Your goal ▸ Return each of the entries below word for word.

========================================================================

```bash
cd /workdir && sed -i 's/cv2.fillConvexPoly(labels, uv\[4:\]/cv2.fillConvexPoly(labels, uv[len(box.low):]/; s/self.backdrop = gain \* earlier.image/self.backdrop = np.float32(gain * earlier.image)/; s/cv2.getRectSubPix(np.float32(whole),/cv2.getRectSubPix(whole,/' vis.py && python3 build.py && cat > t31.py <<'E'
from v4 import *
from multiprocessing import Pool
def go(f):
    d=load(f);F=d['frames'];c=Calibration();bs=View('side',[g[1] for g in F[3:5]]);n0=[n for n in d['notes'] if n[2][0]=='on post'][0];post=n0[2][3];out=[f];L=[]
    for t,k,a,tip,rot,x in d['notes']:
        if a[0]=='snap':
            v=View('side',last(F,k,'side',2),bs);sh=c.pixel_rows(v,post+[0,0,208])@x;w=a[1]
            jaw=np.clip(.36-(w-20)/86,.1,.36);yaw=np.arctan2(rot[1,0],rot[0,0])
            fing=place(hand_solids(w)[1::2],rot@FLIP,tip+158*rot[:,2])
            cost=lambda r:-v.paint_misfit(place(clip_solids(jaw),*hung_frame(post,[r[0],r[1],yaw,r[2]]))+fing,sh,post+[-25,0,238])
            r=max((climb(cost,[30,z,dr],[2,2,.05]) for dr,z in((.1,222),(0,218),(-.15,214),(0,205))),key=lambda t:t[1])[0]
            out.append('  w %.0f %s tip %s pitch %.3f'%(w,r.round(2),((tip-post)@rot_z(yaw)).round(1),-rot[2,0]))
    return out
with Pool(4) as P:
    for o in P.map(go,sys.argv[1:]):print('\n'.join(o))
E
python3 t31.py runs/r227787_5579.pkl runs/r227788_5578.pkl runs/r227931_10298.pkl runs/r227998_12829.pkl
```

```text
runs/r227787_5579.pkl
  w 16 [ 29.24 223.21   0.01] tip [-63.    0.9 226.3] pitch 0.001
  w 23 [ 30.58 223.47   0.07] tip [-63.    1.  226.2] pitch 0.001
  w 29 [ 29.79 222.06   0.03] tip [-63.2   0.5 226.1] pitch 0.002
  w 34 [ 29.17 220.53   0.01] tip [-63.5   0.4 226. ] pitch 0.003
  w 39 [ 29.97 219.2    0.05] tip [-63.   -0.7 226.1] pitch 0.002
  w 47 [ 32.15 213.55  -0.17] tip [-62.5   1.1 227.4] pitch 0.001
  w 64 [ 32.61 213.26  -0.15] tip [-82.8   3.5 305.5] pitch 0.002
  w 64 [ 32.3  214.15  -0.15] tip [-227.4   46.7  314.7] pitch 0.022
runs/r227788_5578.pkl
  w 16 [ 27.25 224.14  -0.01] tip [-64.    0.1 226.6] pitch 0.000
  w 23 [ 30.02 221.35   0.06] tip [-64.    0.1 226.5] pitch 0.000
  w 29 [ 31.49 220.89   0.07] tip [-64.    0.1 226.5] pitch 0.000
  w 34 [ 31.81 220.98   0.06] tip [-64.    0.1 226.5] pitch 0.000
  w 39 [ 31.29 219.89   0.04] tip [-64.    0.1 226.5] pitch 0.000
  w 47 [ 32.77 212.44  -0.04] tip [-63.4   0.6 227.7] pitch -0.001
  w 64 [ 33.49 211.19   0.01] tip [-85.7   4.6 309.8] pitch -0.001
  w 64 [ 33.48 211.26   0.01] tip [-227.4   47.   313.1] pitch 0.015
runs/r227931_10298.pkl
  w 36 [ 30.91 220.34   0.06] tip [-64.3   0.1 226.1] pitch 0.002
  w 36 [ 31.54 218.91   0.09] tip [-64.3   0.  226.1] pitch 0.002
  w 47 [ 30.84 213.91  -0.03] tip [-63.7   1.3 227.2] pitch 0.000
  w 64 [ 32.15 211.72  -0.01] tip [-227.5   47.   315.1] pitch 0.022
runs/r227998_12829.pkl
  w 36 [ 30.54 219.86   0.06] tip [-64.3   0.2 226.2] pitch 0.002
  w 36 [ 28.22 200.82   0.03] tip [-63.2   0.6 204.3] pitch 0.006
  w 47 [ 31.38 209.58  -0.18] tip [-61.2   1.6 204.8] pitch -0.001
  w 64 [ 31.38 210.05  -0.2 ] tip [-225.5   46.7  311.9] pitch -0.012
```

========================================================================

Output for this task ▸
```bash
cd /workdir && sed -i 's/cv2.fillConvexPoly(labels, uv\[4:\]/cv2.fillConvexPoly(labels, uv[len(box.low):]/; s/self.backdrop = gain \* earlier.image/self.backdrop = np.float32(gain * earlier.image)/; s/cv2.getRectSubPix(np.float32(whole),/cv2.getRectSubPix(whole,/' vis.py && python3 build.py && cat > t31.py <<'E'
from v4 import *
from multiprocessing import Pool
def go(f):
    d=load(f);F=d['frames'];c=Calibration();bs=View('side',[g[1] for g in F[3:5]]);n0=[n for n in d['notes'] if n[2][0]=='on post'][0];post=n0[2][3];out=[f];L=[]
    for t,k,a,tip,rot,x in d['notes']:
        if a[0]=='snap':
            v=View('side',last(F,k,'side',2),bs);sh=c.pixel_rows(v,post+[0,0,208])@x;w=a[1]
            jaw=np.clip(.36-(w-20)/86,.1,.36);yaw=np.arctan2(rot[1,0],rot[0,0])
            fing=place(hand_solids(w)[1::2],rot@FLIP,tip+158*rot[:,2])
            cost=lambda r:-v.paint_misfit(place(clip_solids(jaw),*hung_frame(post,[r[0],r[1],yaw,r[2]]))+fing,sh,post+[-25,0,238])
            r=max((climb(cost,[30,z,dr],[2,2,.05]) for dr,z in((.1,222),(0,218),(-.15,214),(0,205))),key=lambda t:t[1])[0]
            out.append('  w %.0f %s tip %s pitch %.3f'%(w,r.round(2),((tip-post)@rot_z(yaw)).round(1),-rot[2,0]))
    return out
with Pool(4) as P:
    for o in P.map(go,sys.argv[1:]):print('\n'.join(o))
E
python3 t31.py runs/r227787_5579.pkl runs/r227788_5578.pkl runs/r227931_10298.pkl runs/r227998_12829.pkl
```

```text
runs/r227787_5579.pkl
  w 16 [ 29.24 223.21   0.01] tip [-63.    0.9 226.3] pitch 0.001
  w 23 [ 30.58 223.47   0.07] tip [-63.    1.  226.2] pitch 0.001
  w 29 [ 29.79 222.06   0.03] tip [-63.2   0.5 226.1] pitch 0.002
  w 34 [ 29.17 220.53   0.01] tip [-63.5   0.4 226. ] pitch 0.003
  w 39 [ 29.97 219.2    0.05] tip [-63.   -0.7 226.1] pitch 0.002
  w 47 [ 32.15 213.55  -0.17] tip [-62.5   1.1 227.4] pitch 0.001
  w 64 [ 32.61 213.26  -0.15] tip [-82.8   3.5 305.5] pitch 0.002
  w 64 [ 32.3  214.15  -0.15] tip [-227.4   46.7  314.7] pitch 0.022
runs/r227788_5578.pkl
  w 16 [ 27.25 224.14  -0.01] tip [-64.    0.1 226.6] pitch 0.000
  w 23 [ 30.02 221.35   0.06] tip [-64.    0.1 226.5] pitch 0.000
  w 29 [ 31.49 220.89   0.07] tip [-64.    0.1 226.5] pitch 0.000
  w 34 [ 31.81 220.98   0.06] tip [-64.    0.1 226.5] pitch 0.000
  w 39 [ 31.29 219.89   0.04] tip [-64.    0.1 226.5] pitch 0.000
  w 47 [ 32.77 212.44  -0.04] tip [-63.4   0.6 227.7] pitch -0.001
  w 64 [ 33.49 211.19   0.01] tip [-85.7   4.6 309.8] pitch -0.001
  w 64 [ 33.48 211.26   0.01] tip [-227.4   47.   313.1] pitch 0.015
runs/r227931_10298.pkl
  w 36 [ 30.91 220.34   0.06] tip [-64.3   0.1 226.1] pitch 0.002
  w 36 [ 31.54 218.91   0.09] tip [-64.3   0.  226.1] pitch 0.002
  w 47 [ 30.84 213.91  -0.03] tip [-63.7   1.3 227.2] pitch 0.000
  w 64 [ 32.15 211.72  -0.01] tip [-227.5   47.   315.1] pitch 0.022
runs/r227998_12829.pkl
  w 36 [ 30.54 219.86   0.06] tip [-64.3   0.2 226.2] pitch 0.002
  w 36 [ 28.22 200.82   0.03] tip [-63.2   0.6 204.3] pitch 0.006
  w 47 [ 31.38 209.58  -0.18] tip [-61.2   1.6 204.8] pitch -0.001
  w 64 [ 31.38 210.05  -0.2 ] tip [-225.5   46.7  311.9] pitch -0.012
```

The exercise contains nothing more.